Ensuring continued access to housing, said Webster, allows residents to appreciate the other city developments.

He said his main concern is “that in 2030 the people [of the neighborhoods] are still here to enjoy it, to reap the benefits of all these good things [that Imagine Boston intends]. It really starts with housing. If you can’t afford to live there, you can’t enjoy the schools, parks.”

In turn, better jobs allow people to afford that housing and rising rents.

“The same people being pushed out of housing are in low-wage jobs,” Chen said. “It’s all related: education, jobs.”

Myerson said Imagine Boston’s nine themes are intended to demonstrate how multidisciplinary and comprehensive a city plan can be.

Whatever emerges from the idea gathering, Atyia Martin, Chief Resiliency Officer, said she will bring a perspective of racial equity and community inclusion to the planning discussion.

“Whatever people say are top things they want to focus on, I can take an equity lens to and look at them,” she said.

Communication exploration

Following this open house, Imagine Boston will hold further sessions, inviting different groups to each one, said Fitzgerald. (He would not say which groups).

In order to expand outreach beyond what they are able to achieve in these large events, the organization also is offering “visioning kits,” suggestion boxes and questionnaires conducted through texting.

Visioning kits are essentially meetings in a bag, said Fitzgerald. The kits contain information to spark discussion and suggestion cards that can be filled out and dropped off. The kits become available for pickup from City Hall this week, said a member of the Imagine Boston team who asked not to be identified by name, and also can be requested by email.

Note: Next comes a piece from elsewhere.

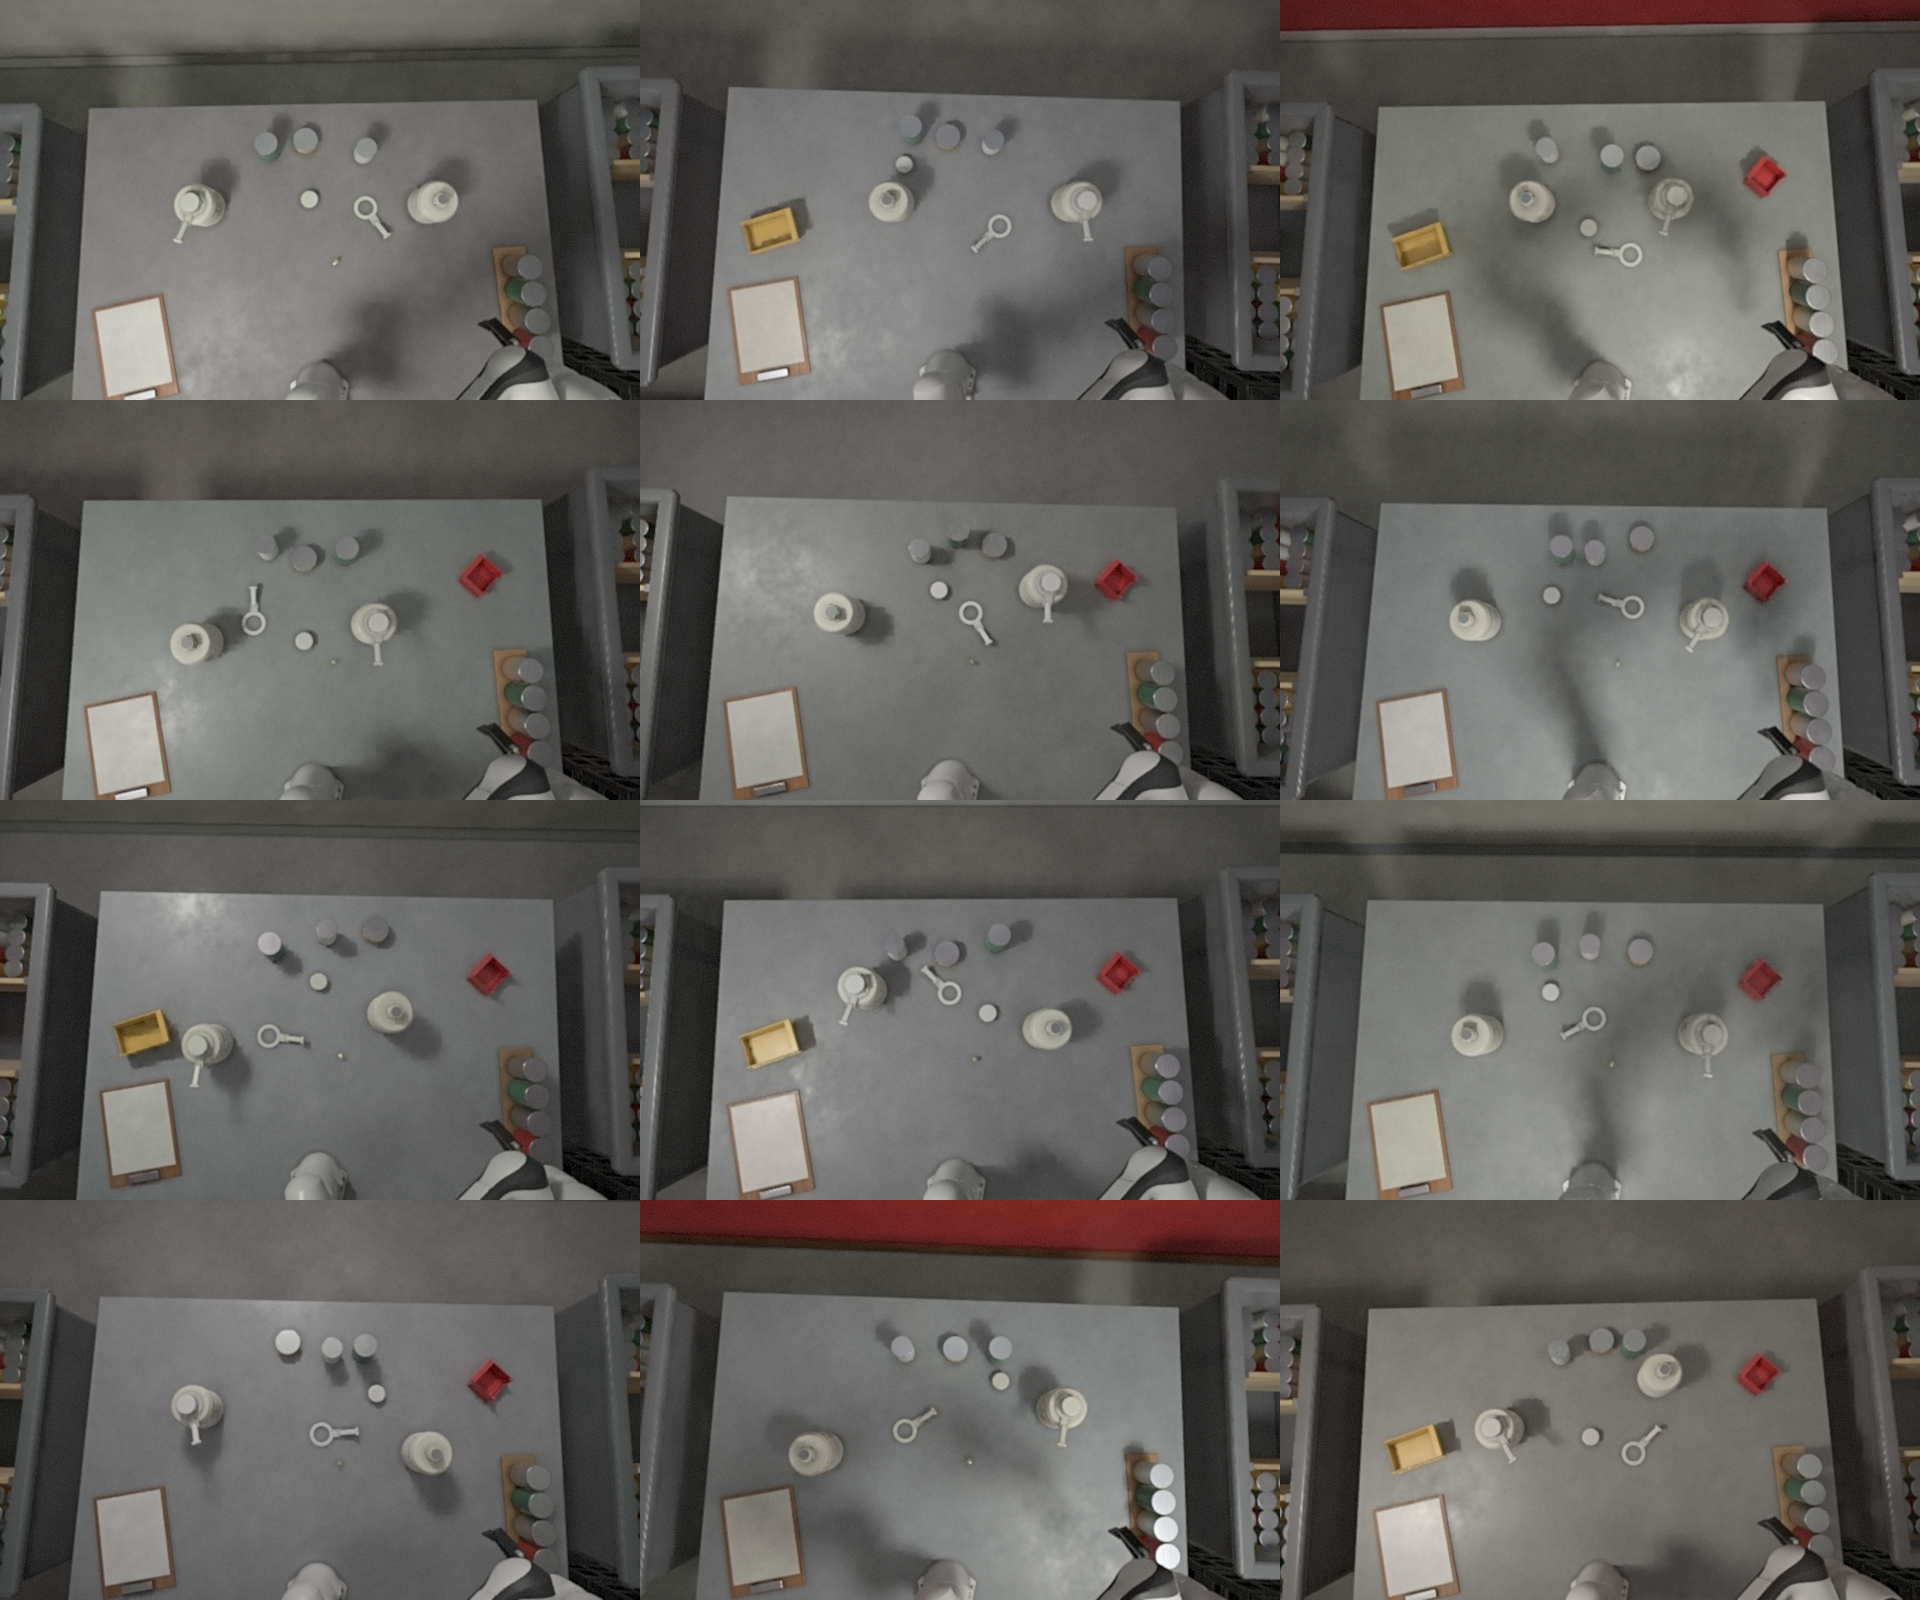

Other options: suggestion boxes located at community centers, health centers and some police stations around the city, said Fitzgerald.

Digital discussions

Imagine Boston also relies on digital tech. On October 7, the organization launched an initiative that — through an app called Textizen — allows people to engage by texting answers to multiple choice questions or open-ended statements presented by Imagine Boston. One query: “My life in 2030 will be better with…”

They received more than 1,000 responses in the first week, according to Fitzgerald.

When a texter responds, he or she will receive another prompt. Three of these are content-based questions and two are demographic, said the Imagine Boston team member.

Fitzgerald said options like these will facilitate citizen participation by those who may not be able to come out for a meeting, such as single moms or families with several children.

Imagine Boston’s information gathering will run until December, Myerson said. A draft city plan will be opened to public review in winter or spring of 2017, according to Imagine Boston’s website.